Явка провалена
Лев Рубинштейн объясняет, почему мы с детства ищем предателей родины.
В советской и постсоветской мифологии и, если угодно, метафизике «Шпион» — это что-то гораздо большее, чем просто какой-то шпион. Он непременно писался бы с определенным артиклем, если бы таковой существовал в русском языке. А поскольку такого артикля в русском языке нет, я бы предложил писать это слово с прописной буквы. Впрочем, так я, как вы заметили, и написал.
Зло, как и добро, всегда требовало систематизации и наглядной иерархии. Когда я был не слишком разумным отроком, наглотавшимся недозрелой и плохо мытой шпионской беллетристики, а может быть, и под влиянием гайдаровских книжек типа «Судьбы барабанщика», иерархия носителей зла от низших ступеней к высшим сложилась в моем понимании приблизительно такой: двоечник, прогульщик, второгодник, хулиган, жулик, вор, бандит, шпион.
Шпион — это зло абсолютное, неисправимое. Это посланник потусторонних сил, лишь чисто внешне напоминающий человека. Это не «бог из машины», а скорее «черт из машины», возникающий на сцене в самые узловые моменты истории или частной биографии и посланный в этот мир, чтобы самим фактом своего появления и существования сделать более выпуклыми навязываемые нам представления о добре и зле. А потому столь обширна и столь богата ярчайшими образцами отечественная шпиониана, то есть вся та литпродукция, что в районных библиотеках обозначалась в те годы формулой «мне бы что-нибудь про шпионов».

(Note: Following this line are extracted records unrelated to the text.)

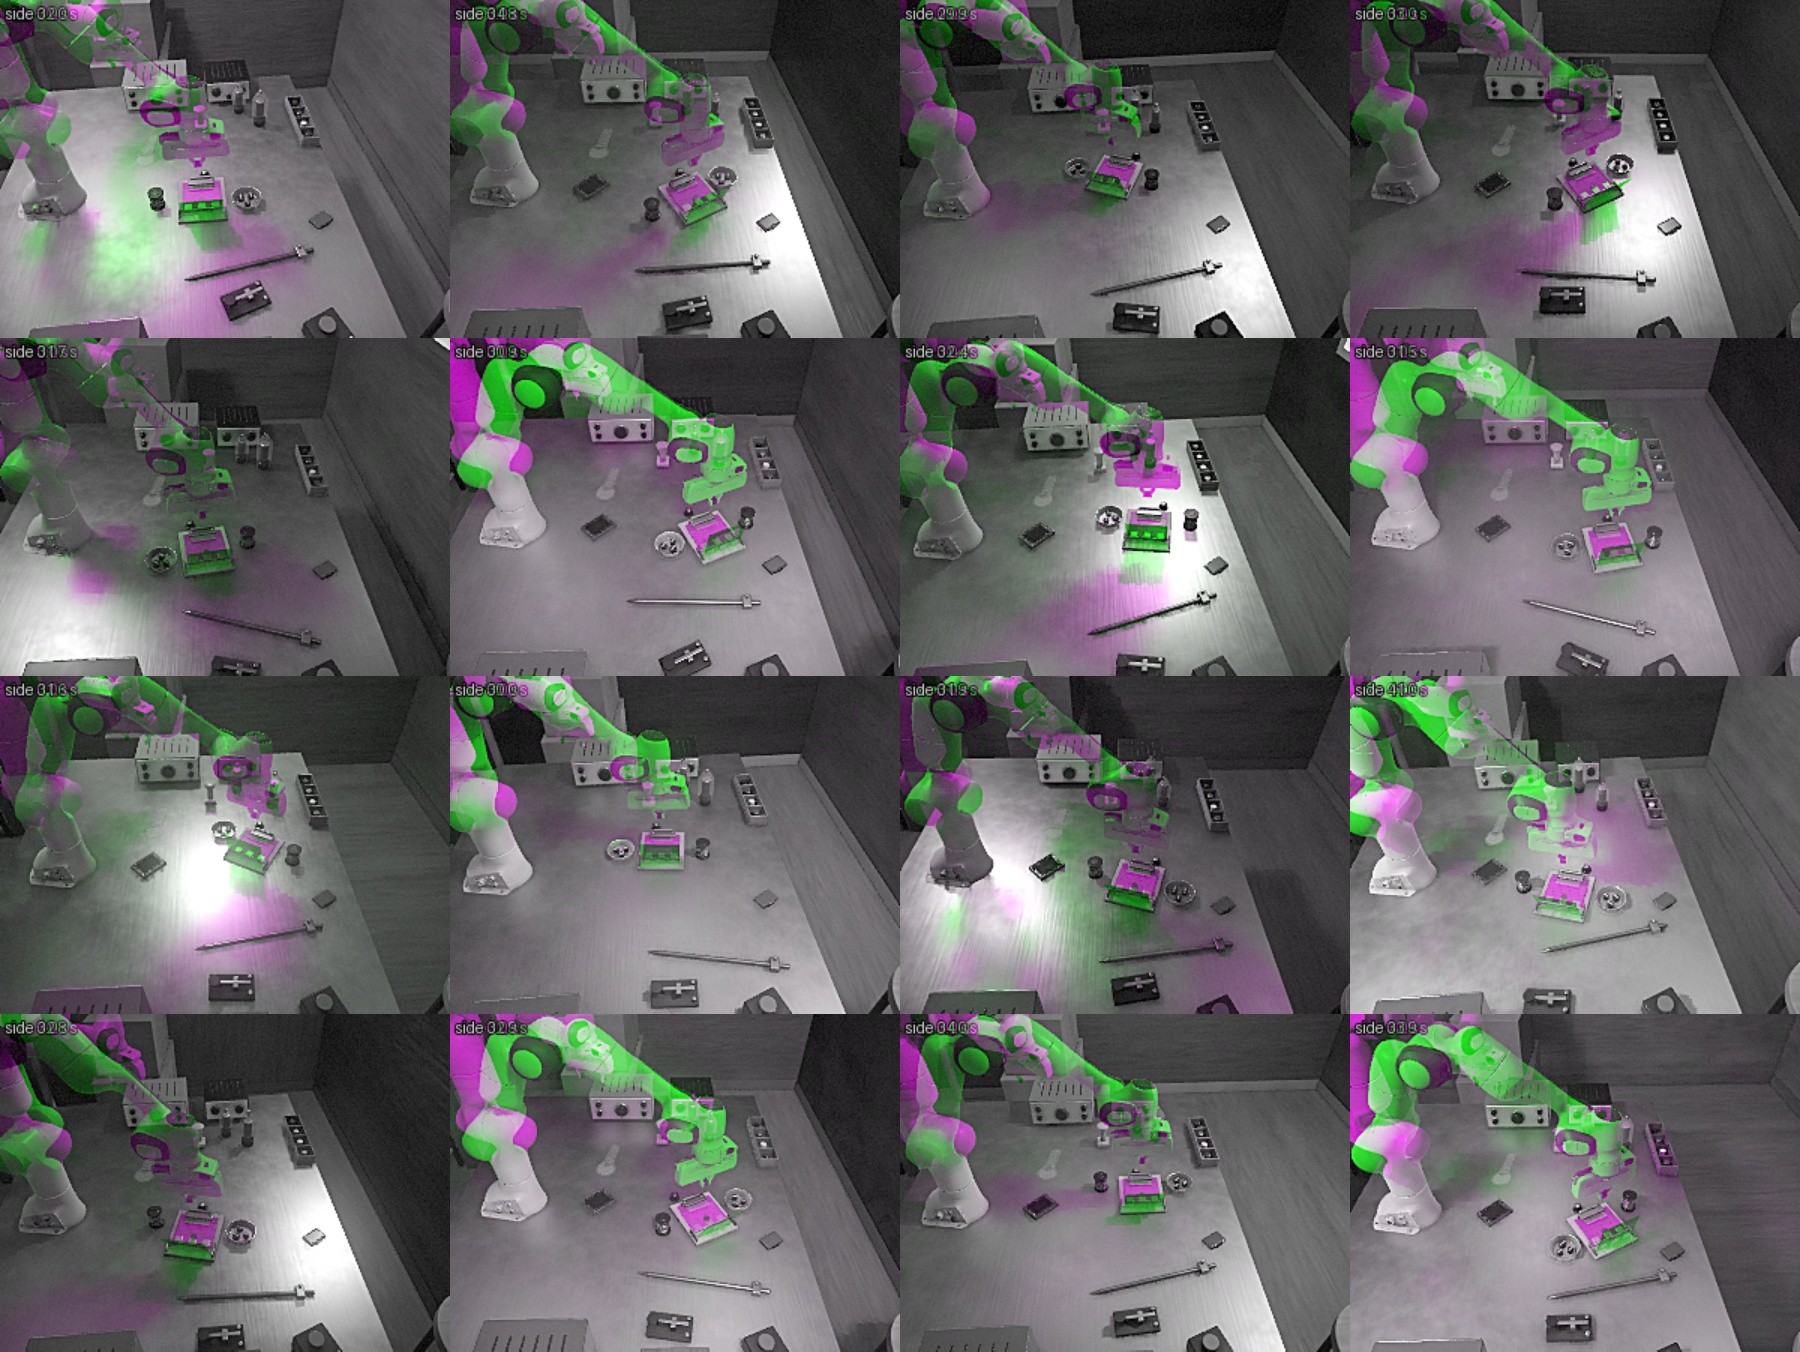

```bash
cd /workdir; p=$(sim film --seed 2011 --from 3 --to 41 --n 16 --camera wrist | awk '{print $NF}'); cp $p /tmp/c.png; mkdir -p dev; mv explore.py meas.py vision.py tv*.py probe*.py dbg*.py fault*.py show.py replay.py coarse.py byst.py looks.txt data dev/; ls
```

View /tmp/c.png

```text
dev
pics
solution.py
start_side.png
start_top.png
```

С одной стороны, то есть по логике своего профессионального поведения, шпион должен бы быть незаметным, неразличимым в толпе, иначе какой же он тогда шпион? С другой же — он просто обязан был вызывать подозрение, он должен был как-то специально говорить и выглядеть. А иначе как бы мы его разоблачили? Шпион, в общем, вел себя подозрительно. Понятно, что в эпоху почти военной унификации внешнего облика граждан и жестко регламентированной системы социальной этикетности выглядеть подозрительным было совсем несложно.
Две самые заветные детские мечты — найти клад и поймать шпиона — шли нога в ногу. Наверное, потому что и то и другое имело отношение к сокровенному. И поэтому драгоценный «Остров сокровищ» в детском сознании встраивался до поры до времени в один ряд с одноразовыми картонными изделиями «про шпионов».